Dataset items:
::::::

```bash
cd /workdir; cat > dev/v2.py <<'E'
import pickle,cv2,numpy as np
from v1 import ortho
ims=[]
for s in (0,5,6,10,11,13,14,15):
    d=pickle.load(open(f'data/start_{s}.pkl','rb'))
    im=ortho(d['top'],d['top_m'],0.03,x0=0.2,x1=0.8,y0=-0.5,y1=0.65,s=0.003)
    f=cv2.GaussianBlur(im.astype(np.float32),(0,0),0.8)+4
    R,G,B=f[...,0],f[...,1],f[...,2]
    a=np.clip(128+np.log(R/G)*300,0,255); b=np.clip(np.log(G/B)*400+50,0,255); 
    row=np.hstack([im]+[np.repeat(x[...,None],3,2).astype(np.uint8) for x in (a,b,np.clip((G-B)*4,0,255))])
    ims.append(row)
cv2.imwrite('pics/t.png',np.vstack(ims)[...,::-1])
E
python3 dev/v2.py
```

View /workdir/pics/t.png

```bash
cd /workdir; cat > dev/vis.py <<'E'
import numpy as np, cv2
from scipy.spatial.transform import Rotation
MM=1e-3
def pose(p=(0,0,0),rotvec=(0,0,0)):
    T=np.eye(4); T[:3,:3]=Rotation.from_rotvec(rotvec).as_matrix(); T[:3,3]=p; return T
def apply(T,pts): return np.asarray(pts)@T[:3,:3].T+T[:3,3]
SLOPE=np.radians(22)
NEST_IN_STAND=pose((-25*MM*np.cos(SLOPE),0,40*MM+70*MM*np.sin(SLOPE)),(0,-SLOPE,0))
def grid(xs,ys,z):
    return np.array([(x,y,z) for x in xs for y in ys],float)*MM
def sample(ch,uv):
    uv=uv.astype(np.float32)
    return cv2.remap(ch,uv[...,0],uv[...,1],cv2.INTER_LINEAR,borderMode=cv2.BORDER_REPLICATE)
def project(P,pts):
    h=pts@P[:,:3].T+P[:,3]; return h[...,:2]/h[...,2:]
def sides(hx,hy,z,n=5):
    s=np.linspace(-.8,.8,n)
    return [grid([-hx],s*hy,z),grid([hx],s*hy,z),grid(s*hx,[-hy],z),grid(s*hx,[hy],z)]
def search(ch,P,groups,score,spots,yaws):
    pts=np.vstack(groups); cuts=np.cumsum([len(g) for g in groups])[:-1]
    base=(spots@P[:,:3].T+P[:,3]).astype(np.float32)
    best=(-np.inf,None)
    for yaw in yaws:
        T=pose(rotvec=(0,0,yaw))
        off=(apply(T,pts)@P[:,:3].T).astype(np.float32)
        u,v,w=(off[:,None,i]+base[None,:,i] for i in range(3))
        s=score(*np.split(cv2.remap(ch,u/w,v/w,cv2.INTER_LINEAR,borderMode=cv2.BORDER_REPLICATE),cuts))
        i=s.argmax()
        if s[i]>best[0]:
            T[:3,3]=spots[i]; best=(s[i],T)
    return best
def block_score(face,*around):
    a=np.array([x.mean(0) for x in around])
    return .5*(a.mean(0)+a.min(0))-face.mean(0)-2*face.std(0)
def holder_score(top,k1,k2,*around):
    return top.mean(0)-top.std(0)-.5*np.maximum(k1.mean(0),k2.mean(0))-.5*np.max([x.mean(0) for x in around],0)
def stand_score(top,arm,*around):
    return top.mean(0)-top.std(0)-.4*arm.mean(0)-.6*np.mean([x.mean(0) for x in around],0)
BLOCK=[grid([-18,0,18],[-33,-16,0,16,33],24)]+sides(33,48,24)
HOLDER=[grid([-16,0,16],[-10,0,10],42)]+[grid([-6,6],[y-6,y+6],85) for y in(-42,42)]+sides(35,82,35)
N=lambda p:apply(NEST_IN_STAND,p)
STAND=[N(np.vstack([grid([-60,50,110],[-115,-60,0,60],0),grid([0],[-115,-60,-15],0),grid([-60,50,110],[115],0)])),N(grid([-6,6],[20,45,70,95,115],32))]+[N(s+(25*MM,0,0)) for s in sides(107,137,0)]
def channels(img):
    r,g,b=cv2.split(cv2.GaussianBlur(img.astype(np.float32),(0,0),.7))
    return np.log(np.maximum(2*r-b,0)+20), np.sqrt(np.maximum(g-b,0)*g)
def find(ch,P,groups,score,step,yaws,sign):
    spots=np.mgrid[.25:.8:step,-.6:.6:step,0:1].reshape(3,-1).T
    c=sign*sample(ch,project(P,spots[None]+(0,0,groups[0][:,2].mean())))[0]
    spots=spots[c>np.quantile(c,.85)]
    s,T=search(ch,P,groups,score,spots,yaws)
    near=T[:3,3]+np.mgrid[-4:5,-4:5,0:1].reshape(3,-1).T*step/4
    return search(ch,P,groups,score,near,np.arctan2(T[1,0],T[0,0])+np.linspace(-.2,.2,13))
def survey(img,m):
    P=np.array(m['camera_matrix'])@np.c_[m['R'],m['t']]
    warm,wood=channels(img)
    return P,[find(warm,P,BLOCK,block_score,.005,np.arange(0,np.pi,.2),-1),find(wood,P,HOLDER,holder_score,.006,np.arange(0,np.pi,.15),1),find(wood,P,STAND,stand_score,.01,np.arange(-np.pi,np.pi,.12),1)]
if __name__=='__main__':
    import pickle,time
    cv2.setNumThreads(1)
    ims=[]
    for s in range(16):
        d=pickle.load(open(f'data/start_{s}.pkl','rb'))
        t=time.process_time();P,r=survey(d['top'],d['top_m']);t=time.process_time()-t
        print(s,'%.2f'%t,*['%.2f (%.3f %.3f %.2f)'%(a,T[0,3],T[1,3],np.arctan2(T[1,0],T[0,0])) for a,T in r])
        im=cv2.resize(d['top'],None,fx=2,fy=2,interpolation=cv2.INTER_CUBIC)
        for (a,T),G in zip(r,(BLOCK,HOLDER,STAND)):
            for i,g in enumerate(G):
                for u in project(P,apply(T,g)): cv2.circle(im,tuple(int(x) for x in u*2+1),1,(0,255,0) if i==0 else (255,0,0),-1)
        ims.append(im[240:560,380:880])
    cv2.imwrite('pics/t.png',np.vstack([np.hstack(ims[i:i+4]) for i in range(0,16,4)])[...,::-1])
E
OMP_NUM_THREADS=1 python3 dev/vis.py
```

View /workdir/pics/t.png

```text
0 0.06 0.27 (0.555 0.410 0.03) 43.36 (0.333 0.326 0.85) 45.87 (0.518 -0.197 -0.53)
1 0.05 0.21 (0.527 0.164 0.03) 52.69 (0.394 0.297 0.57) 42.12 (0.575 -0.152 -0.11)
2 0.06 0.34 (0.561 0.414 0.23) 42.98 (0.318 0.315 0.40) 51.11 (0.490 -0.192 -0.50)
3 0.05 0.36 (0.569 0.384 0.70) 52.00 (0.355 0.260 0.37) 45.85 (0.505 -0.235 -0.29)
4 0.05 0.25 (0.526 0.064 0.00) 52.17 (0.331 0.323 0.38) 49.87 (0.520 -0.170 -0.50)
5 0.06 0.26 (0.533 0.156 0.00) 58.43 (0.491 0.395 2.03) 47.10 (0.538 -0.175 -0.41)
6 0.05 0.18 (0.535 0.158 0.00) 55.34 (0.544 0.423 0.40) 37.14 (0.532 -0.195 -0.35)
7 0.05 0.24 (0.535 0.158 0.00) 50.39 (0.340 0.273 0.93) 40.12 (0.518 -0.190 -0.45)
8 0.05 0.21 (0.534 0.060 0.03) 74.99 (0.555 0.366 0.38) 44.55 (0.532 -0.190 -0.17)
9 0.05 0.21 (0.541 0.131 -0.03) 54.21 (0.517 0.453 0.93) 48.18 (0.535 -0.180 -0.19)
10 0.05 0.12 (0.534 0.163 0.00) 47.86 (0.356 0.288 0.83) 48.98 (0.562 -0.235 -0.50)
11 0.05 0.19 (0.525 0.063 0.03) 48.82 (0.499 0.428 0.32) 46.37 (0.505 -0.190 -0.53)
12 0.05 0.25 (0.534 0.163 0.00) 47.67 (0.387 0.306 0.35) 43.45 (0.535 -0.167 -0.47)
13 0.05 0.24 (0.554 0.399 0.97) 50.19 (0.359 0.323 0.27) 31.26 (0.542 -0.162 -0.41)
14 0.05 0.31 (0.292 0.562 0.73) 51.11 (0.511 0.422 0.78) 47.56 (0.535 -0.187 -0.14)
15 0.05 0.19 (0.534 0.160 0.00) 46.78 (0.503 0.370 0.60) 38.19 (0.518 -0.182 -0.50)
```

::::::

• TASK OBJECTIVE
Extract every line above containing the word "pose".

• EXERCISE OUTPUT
def pose(p=(0,0,0),rotvec=(0,0,0)):
NEST_IN_STAND=pose((-25*MM*np.cos(SLOPE),0,40*MM+70*MM*np.sin(SLOPE)),(0,-SLOPE,0))
        T=pose(rotvec=(0,0,yaw))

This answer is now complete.